Thursday, May 31, 2012

Pentecost: Speaking in Tongues

Sunday just gone was Pentecost Sunday.


Acts chapter 2 records the coming of the promised Holy Spirit. Those gathered were filled with the Spirit and spoke in other tongues. It’s a strange and bizarre event that marks the birth of the church. It’s an empowering event that equipped Christians to be the church, to gather and scatter in the name of Jesus, active in the mission of Jesus to bring healing and reconciliation to the world.

Pentecost however is not a onetime event that God simply used to get the ball rolling.
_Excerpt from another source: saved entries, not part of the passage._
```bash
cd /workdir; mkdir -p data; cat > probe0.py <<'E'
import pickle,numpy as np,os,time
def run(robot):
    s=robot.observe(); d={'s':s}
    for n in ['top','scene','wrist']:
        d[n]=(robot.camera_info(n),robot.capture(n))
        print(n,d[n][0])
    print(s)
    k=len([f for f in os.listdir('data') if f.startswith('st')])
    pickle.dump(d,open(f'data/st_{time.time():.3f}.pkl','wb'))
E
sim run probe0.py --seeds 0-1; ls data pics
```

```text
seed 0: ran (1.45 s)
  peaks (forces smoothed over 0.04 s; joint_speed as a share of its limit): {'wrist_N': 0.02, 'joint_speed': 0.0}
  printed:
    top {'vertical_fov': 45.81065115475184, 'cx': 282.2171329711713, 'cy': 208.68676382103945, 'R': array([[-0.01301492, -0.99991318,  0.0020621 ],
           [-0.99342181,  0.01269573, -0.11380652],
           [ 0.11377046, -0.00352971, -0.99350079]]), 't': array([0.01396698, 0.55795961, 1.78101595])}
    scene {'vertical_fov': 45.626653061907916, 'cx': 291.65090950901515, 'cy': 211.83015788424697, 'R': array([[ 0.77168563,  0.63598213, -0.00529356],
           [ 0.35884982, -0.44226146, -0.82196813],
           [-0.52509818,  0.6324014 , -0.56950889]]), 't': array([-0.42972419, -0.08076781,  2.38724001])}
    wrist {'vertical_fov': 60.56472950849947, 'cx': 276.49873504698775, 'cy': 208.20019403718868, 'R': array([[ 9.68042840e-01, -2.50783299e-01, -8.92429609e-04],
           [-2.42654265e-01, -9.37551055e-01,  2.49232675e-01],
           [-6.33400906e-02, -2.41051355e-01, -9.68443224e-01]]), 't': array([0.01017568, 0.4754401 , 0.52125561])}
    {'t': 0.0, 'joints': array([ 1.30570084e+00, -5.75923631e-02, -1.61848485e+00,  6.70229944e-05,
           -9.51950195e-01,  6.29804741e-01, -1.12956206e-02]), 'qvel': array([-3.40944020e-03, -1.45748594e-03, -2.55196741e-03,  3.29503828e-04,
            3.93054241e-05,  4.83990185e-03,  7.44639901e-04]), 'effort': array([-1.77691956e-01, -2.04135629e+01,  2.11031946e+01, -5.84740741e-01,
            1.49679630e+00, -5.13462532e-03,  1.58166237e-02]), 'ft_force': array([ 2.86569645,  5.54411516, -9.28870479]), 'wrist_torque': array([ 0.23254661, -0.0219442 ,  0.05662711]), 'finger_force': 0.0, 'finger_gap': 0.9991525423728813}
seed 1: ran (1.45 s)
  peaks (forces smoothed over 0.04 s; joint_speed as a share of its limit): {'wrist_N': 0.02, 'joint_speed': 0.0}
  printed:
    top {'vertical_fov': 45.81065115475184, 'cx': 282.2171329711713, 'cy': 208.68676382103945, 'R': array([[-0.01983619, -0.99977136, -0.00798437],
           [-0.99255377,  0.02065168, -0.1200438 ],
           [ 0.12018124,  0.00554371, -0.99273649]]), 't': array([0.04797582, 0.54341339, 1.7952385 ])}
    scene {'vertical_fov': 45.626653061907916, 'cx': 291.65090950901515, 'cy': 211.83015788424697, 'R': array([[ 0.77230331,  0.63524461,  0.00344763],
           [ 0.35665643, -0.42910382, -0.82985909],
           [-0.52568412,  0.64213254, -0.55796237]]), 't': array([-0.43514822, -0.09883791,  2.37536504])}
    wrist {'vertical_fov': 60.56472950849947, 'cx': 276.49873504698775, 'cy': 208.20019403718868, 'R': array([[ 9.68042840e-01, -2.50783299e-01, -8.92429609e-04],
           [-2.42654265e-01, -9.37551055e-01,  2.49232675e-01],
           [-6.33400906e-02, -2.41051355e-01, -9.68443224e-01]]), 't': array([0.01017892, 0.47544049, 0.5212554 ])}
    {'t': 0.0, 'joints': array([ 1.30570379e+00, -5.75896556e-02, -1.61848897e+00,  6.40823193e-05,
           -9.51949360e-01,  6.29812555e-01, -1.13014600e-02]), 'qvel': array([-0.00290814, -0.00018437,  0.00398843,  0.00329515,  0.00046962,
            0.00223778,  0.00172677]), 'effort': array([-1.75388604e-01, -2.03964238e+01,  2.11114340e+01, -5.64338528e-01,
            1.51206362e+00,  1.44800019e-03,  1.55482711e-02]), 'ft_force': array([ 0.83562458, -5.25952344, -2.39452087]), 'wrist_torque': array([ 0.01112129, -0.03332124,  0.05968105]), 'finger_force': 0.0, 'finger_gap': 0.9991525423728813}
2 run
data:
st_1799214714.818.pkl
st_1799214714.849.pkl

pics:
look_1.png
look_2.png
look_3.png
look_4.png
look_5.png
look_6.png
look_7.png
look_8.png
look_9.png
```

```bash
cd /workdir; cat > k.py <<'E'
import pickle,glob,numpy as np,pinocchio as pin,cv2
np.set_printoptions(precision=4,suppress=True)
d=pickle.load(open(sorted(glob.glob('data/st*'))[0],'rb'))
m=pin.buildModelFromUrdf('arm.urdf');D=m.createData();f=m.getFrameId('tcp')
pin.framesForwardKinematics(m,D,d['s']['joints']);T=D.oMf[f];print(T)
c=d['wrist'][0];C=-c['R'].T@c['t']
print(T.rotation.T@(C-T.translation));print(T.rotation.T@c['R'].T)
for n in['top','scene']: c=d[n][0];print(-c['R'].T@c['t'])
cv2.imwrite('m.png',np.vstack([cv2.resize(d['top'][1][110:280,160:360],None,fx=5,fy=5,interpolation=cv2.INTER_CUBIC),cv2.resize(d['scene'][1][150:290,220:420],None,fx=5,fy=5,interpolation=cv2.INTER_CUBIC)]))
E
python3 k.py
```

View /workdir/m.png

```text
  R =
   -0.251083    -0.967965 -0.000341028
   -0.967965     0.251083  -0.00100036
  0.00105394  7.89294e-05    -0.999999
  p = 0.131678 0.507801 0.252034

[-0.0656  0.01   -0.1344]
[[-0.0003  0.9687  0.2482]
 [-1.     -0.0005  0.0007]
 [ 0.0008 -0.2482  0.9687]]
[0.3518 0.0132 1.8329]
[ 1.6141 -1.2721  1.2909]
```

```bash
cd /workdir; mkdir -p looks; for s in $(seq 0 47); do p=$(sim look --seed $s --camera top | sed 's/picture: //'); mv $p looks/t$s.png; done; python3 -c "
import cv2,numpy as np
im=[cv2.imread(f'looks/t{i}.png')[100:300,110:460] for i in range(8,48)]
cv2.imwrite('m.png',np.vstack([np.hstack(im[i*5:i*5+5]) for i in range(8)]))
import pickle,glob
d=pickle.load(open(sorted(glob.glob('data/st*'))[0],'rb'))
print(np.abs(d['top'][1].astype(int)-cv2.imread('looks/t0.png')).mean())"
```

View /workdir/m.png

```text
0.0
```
Pentecost is a reality to be experienced today.

We should expect divine interruption as the Holy Spirit speaks into our lives through those impressions which over time we discern to be God’s voice. We should expect to speak in other tongues, that somehow when we ask the Holy Spirit to fill us and enable us to speak in tongues we’ll learn to speak a kind of “gibberish” language that just roles of the tongue and speaks to the Spirit of God. I can’t explain this any better; it’s a subjective, bizarre and weird phenomenon. Yet, over the last 100 years the Pentecostal church has grow to over 400 million people who have experienced this as a reality in their life.

We should expect to speak in other tongues in the sense of speaking a different language to the world around us. We tell a different story to the world in regards to how to make sense of life. Inspired speech always follows the infilling of the Holy Spirit. We speak in tongues and bring the presence of Pentecost into people’s lives when we speak words of hope, life, grace, possibility and promise in the midst of uncertainty, doubt, worry, anxiety and hopelessness. We speak in tongues when we talk about the resurrected Messiah, Jesus Christ who was not abandoned to the realm of death but whom God raised to life in order that we all might be raised to life. It is a different story, a different language; it’s the good news of the gospel of Jesus.  We speak the language of Pentecost!

With this in mind there is always going to be something a little strange, a little crazy, and a little bizarre about Christ followers. Let’s make sure the strangeness is our belief that God talks to us, talks through us, interrupts our lives, leads, guides and challenges us.  There is no need to wrap Pentecost up in weird pentecostalism wrapping paper and go all Harry Potter or Old King James. Like with prayer in Matthew 6:5-8 there should be simplicity and a humility that comes with the empowerment of the Spirit.

Too often pentecostalism causes us to throw out Pentecost. Pentecost then becomes contemporary rather than unusual. Lights, projectors and sound systems, replace noise, wind, and fire. All because we thought the noise, the wind and the fire needed to be out of control. We forgot that a Dove is in control.

1 comment:

Unknown said...

Excellent stuff. I attend a "pentecostal" church, where are frequently told that as "pentecostals" we should be experiencing more of the gifts of the Spirit, especially speaking in "tongues".
Even though I speak in "tongues", I find that what I hear is phonetic gibberish, and we are usually told not to let that bother us and to submit to the Lord. Really?!
I personally believe that ALL of the gifts of the Holy Spirit are available to ALL of the church, and not just that group of people who attend a "church" or "movement" that was birthed out of Azusa Street.
I could well be a boring conservative stuck in a "Pentecostal" church.